At the end of the polls last month the difference between CHP’s Candidate — Imamoğlu — and AKP’s Candidate — Binali Yildirim, the former prime minister — were approximately 28,000. After a ruling to recount a portion of the nearly 300,000 invalid votes, the margin was drastically reduced to approximately 14,000.
This proved suspicions that there were irregularities in the way in which the counting process had been handled.
At that time, Yildirim said:
“There are 31,136 ballot boxes. If one vote is filled in incorrectly in each ballot box, this equals 31,136 votes, which is more than the difference.” [5]
Islam21c’s Middle East Editor, Ahmed Hammuda, commented, regarding the matter:
“The obvious question is: why is there an international uproar over the mayoral election rerun? One may be forgiven for seeing this as a genuine fear that Europe harbours over the Turkish democratic process. Perhaps, we should ask the Venezuelans to give their verdict on whether this is actually the case or the Egyptians whose despot was lauded as “doing a great job” by Trump, just last month as he visited Washington.
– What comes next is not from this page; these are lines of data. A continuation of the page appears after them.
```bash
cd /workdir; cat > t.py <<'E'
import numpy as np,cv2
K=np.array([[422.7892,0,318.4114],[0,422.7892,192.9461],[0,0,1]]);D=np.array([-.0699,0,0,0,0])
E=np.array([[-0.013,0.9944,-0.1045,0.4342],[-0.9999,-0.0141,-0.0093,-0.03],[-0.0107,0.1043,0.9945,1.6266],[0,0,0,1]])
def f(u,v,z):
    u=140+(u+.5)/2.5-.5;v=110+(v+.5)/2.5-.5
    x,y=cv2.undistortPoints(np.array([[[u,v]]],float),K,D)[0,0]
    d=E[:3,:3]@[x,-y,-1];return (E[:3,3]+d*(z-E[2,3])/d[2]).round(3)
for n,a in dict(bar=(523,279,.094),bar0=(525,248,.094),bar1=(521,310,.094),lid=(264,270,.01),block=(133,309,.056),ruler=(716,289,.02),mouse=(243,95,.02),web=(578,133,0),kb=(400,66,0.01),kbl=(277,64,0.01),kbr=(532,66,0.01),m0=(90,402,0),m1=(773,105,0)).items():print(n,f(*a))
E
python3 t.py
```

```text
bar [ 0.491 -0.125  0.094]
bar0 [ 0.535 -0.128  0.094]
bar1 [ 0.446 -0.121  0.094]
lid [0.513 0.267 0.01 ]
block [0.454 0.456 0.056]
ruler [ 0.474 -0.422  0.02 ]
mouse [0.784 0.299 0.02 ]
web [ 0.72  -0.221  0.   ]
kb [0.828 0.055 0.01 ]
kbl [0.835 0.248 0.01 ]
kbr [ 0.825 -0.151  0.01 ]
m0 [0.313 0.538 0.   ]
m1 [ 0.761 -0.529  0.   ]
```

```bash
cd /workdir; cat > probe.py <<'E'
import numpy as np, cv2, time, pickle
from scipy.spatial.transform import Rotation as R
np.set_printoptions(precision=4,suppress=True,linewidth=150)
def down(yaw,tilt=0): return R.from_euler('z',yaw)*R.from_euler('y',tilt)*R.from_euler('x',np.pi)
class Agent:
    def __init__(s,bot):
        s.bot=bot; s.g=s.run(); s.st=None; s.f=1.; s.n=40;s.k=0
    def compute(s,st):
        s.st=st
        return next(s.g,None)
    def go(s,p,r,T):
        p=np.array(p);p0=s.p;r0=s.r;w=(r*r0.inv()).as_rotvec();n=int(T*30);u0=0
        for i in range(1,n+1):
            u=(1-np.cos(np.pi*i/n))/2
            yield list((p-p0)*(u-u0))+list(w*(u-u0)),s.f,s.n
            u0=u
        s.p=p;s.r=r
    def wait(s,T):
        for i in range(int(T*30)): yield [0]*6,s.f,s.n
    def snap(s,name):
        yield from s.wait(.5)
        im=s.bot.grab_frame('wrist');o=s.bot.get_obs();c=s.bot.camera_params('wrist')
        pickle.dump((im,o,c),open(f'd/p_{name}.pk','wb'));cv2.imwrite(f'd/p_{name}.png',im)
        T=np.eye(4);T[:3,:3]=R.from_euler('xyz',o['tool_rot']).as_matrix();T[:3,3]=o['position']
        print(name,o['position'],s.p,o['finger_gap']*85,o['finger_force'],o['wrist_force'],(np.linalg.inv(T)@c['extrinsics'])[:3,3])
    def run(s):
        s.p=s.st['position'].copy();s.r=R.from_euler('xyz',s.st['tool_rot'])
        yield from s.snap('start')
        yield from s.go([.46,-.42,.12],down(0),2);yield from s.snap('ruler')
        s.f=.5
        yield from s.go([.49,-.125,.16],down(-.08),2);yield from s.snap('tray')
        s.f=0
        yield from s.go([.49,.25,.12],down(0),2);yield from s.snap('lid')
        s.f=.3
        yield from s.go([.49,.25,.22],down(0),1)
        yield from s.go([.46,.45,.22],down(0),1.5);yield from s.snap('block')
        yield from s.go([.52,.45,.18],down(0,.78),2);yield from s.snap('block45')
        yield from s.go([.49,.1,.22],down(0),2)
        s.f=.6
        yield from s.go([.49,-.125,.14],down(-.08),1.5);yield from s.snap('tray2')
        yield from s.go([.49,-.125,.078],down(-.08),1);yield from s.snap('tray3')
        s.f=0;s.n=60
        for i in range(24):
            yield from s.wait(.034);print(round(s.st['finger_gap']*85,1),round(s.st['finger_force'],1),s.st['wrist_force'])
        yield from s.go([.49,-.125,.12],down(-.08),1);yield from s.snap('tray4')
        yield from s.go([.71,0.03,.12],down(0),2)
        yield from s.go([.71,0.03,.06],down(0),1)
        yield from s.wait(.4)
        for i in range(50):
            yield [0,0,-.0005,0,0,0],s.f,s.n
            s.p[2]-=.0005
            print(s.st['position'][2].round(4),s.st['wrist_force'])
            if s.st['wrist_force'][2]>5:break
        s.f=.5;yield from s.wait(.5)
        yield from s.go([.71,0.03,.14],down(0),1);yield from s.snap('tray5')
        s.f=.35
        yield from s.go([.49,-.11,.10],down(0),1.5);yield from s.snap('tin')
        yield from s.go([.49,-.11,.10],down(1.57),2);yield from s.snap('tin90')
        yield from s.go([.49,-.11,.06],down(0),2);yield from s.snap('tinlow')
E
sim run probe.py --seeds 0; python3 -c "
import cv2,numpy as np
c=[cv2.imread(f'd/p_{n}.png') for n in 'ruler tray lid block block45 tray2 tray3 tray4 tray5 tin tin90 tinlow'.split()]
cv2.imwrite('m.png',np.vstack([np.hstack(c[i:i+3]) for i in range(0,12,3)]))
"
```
I wonder what European governments would have said if systematic tampering and electoral fraud was found in the Brexit vote. Almost half of the UK is calling for a ‘second referendum’ with the blessing of Europe, without evidence of tampering in the first. What would European governments have said if ballot boxes in other provinces, won marginally by the AK Party, were found to have been thrown in dust bins?
When the same high election board ratified a win for the CHP’s Ekrem Imamoğlu, we were told that “democracy won in Turkey”. However, when the same election board noticed clear ballot rigging in Istanbul, the same voices called it a “blow to democracy”. An AK Party sweeping victory is called absolutism and their loss is called “representation”.
Critics should at least make their critique less obviously bigoted. Come clean as to whether you are questioning the integrity of Turkey’s high election board (and maybe, by extension, the outcome of the Ankara vote in favour of the CHP), or whether rigging is acceptable if appropriately directed.”
The AKP has argued that alleged voting irregularities and corruption made the results invalid, and they presented evidence of such irregularities to the council. The CHP and other opposition parties criticised the announcement, arguing that the AKP’s claims were baseless.
The CHP, in particular, condemned the decision as “neither democratic nor legitimate” [4] but said they would not boycott the rerun with Imamoğlu as their candidate. Following the YSK’s announcement, there were small protests in some of Istanbul’s districts.
“It is a decision that breaks the trust of the Turkish citizens and international community in elections in Turkey,” one CHP parliamentarian said, adding that “this wrong decision made by top legal personalities of Turkey shows the shadow of the governing party’s politics on the judiciary and elections.” [4]
Erdoğan has shut down those criticising the electoral board’s decision to rerun the vote, which is scheduled to take place again on June 23rd, saying they should know their place and that factual evidence has been provided to prove that last month’s vote was not transparent. An AKP MP from Istanbul added:
“We presented a concrete file of these irregularities to the election board. A decision in the opposite direction would give a questionable five-year-term to the CHP’s candidate.” [2]
Erdogan also confirmed that Yildirim will run again as the AKP’s candidate in June.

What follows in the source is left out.